Forksheet Architecture:
- Dielectric Wall: vertical SiO₂ or low-k dielectric barrier (height 80-120nm, thickness 5-8nm) separates NMOS and PMOS regions; replaces conventional STI which requires 16-20nm spacing due to lithography and etch constraints; wall inserted after fin patterning but before S/D formation
- Continuous Nanosheet Stack: Si/SiGe superlattice runs continuously under the dielectric wall; NMOS nanosheets on one side, PMOS nanosheets on other side; single epitaxial growth step forms both device types; eliminates the need for separate NMOS/PMOS active regions
- Independent Gate Control: NMOS and PMOS gates formed separately on opposite sides of the dielectric wall; gate metals can be optimized independently for each device type; gate-to-gate spacing reduced to wall thickness (5-8nm) vs 16-20nm in conventional GAA
- Scaling Advantage: standard cell height reduction of 15-20% by eliminating STI overhead; track height reduced from 5-6 tracks to 4-5 tracks; enables more aggressive cell library optimization; area-performance-power benefits compound across full chip design
Fabrication Process Flow:
- Superlattice and Fin Formation: identical to standard nanosheet process; Si/SiGe stack epitaxy (3-5 alternating layers); fin patterning by EUV lithography at 24-30nm pitch; fins run continuously across future NMOS and PMOS regions without interruption
- Dielectric Wall Insertion: critical innovation step; lithography defines wall location between NMOS and PMOS; trench etch through Si/SiGe stack to substrate; depth 80-120nm, width 5-8nm; high aspect ratio (15:1 to 20:1) requires advanced etch chemistry (Cl₂/HBr with pulsed plasma)

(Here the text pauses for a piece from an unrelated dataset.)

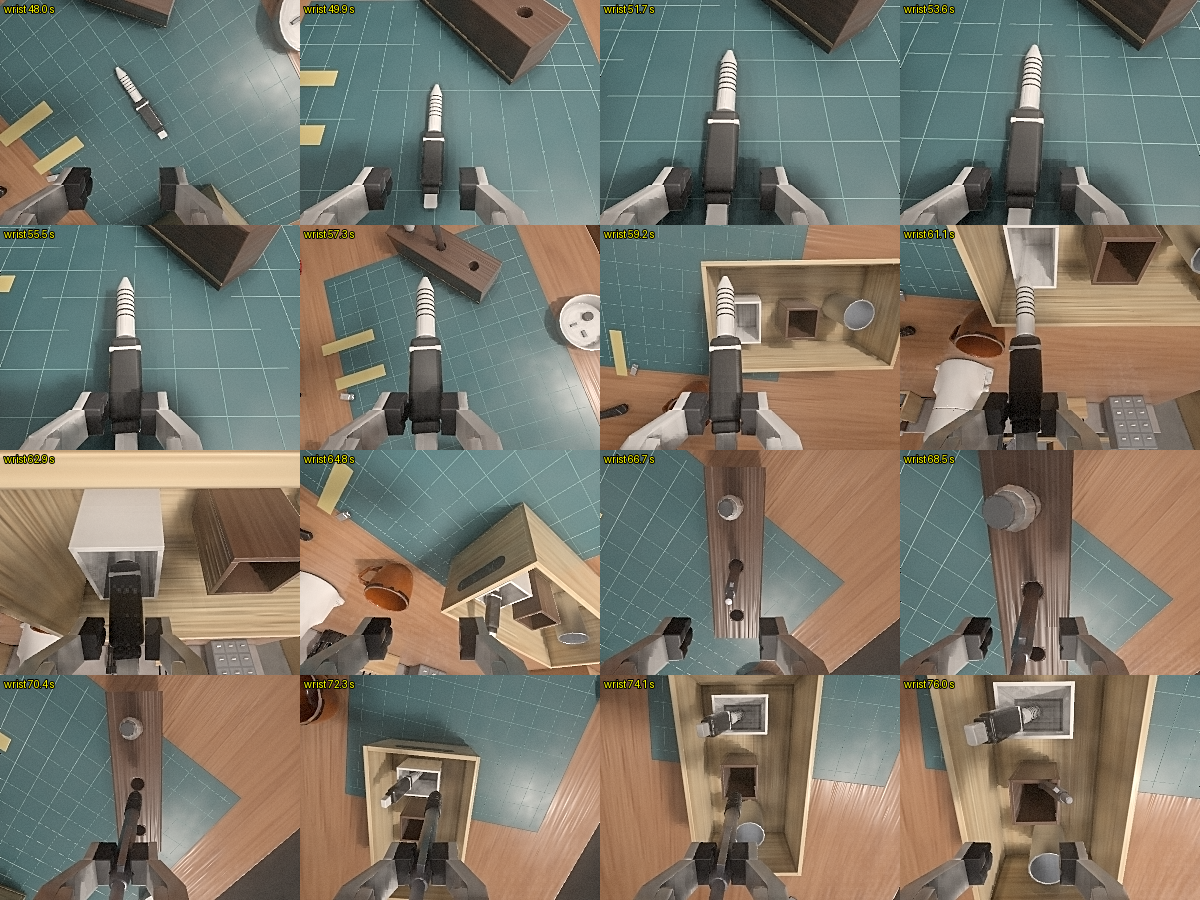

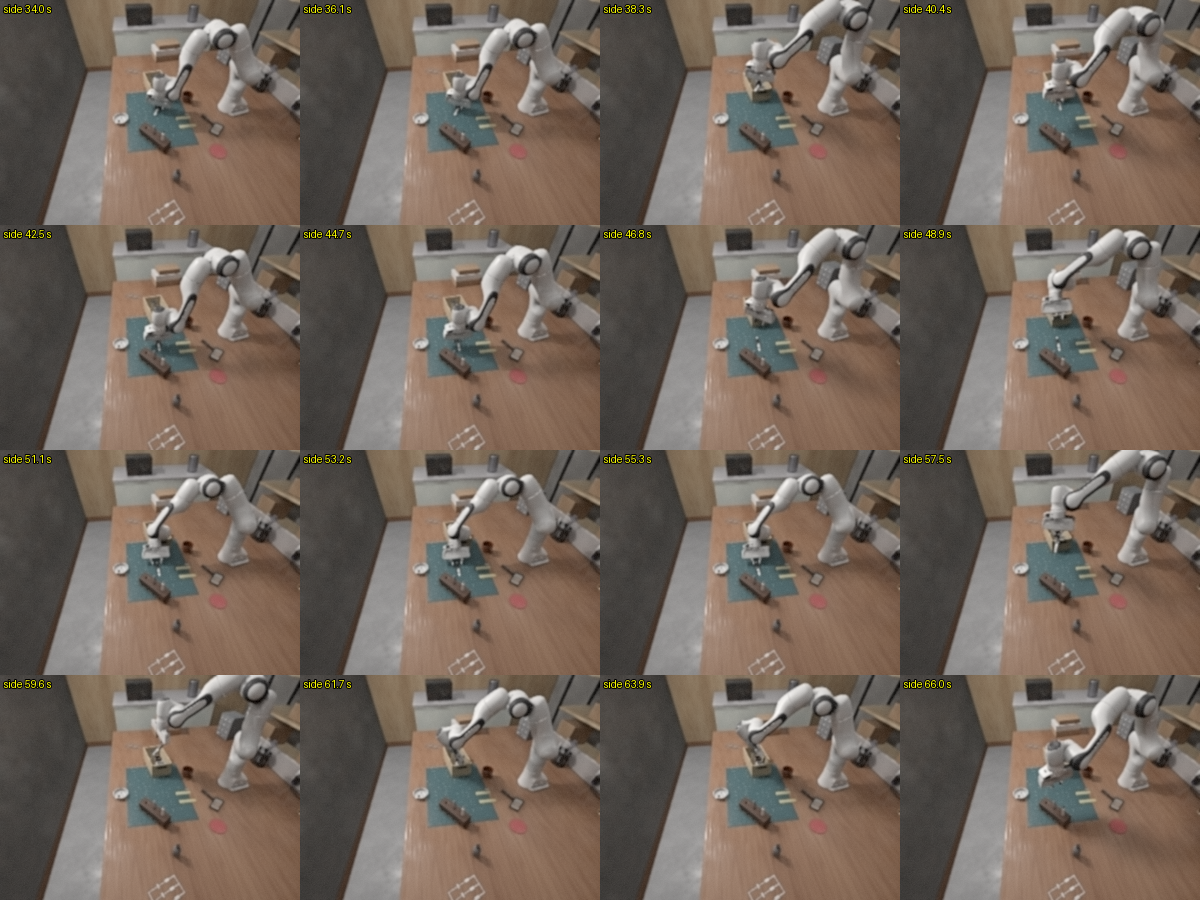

- Wall Fill: conformal SiO₂ deposition by ALD or PECVD; void-free fill of high aspect ratio trench; alternatively, low-k dielectric (SiOCN, k~4.5) for reduced parasitic capacitance; CMP planarization; wall must withstand subsequent high-temperature processing (>1000°C anneals)
- Selective Device Formation: block PMOS region with photoresist; form NMOS S/D (SiP epitaxy); block NMOS region; form PMOS S/D (SiGe:B epitaxy); dielectric wall prevents cross-contamination of dopants between NMOS and PMOS
Gate Stack Integration:
- Dummy Gate and Spacer: poly-Si dummy gates formed on both sides of dielectric wall; spacers deposited and etched; S/D recesses and epitaxy proceed as in standard GAA; wall remains intact through all processing
- SiGe Release: dummy gate removal exposes Si/SiGe stack edges; selective SiGe etch (vapor HCl or wet chemistry) removes sacrificial layers; etch proceeds from both NMOS and PMOS sides but stops at dielectric wall; suspended nanosheets formed on both sides independently
- Dual Work Function Metals: NMOS side receives TiAlC or TaN (4.2-4.4 eV work function); PMOS side receives TiN (4.6-4.8 eV); independent optimization without compromise; block mask protects one side while depositing on the other; two additional lithography steps vs standard GAA
- Gate Fill and Planarization: W or Co fills gate trenches on both sides; CMP planarizes to ILD level; gate resistance slightly higher than standard GAA due to narrower gate trench (wall consumes 5-8nm of available space)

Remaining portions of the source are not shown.